Литмир - Электронная Библиотека
A
A

Дом

На семейном совете обстоятельно обсуждался вопрос, стоит ли брать меня в Одессу. «Ну что там делать двухлетнему ребенку? — недоумевал дядя. — Она и не вспомнит потом ничего!» И действительно, все утонуло в Черном море: и поездки на пляж Аркадия, и прогулки по бульвару, и влюбленность в троюродного брата, еще долго умилявшая всех родственников. Осталась только закопанная ножками в песок деревянная скамейка, куда меня посадили спиной к прибою, пообещав театр. Театр был совсем близко, в облепленном фольгой домике, за синими шторками, которые с первого ряда так хотелось раздвинуть пальцем. И вдруг они сами разъехались, и я сразу испугалась, что это ненадолго и совсем скоро конец. Предчувствие конца, мешавшее наслаждаться спектаклем, и стало первым в моей жизни самостоятельным воспоминанием.

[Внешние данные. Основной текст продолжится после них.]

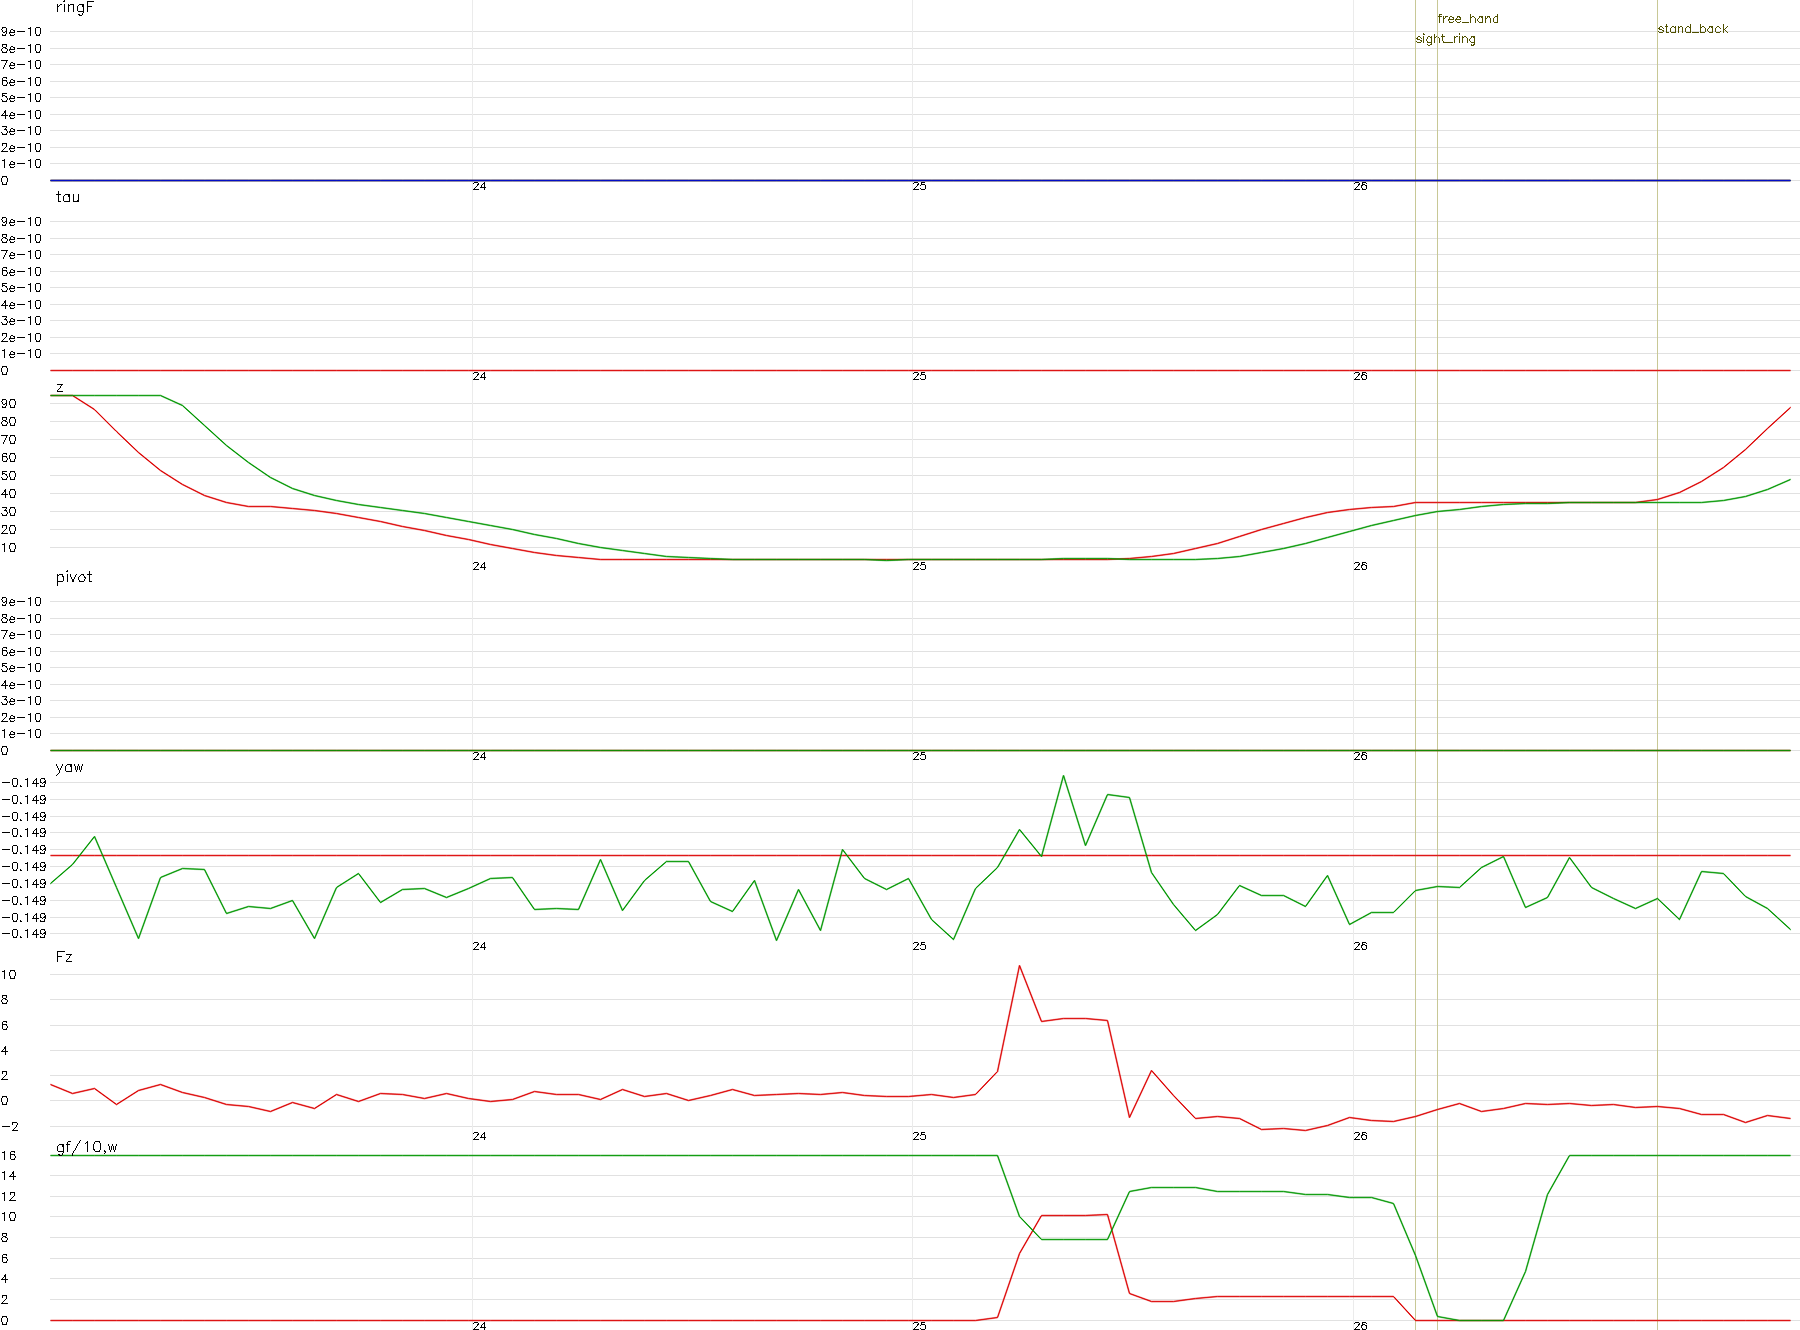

Может быть, для того и привезли меня в Одессу, чтобы растормошить мое сознание, которое еще долго дремало бы, как в берлоге, в нашем северном климате?

С тех пор летние месяцы проходили однообразно, на даче, где запоминаться было вроде бы нечему. Но я уже не могла остановиться. Смятый тапочек, в который закатилась конфета, обтянутый от дождя полиэтиленом стог сена возле спуска к водоему, петушок или курочка, возникающие на спор на конце травинки, — все это зачем-то хранится в памяти, как варенье на полках. Но для кого?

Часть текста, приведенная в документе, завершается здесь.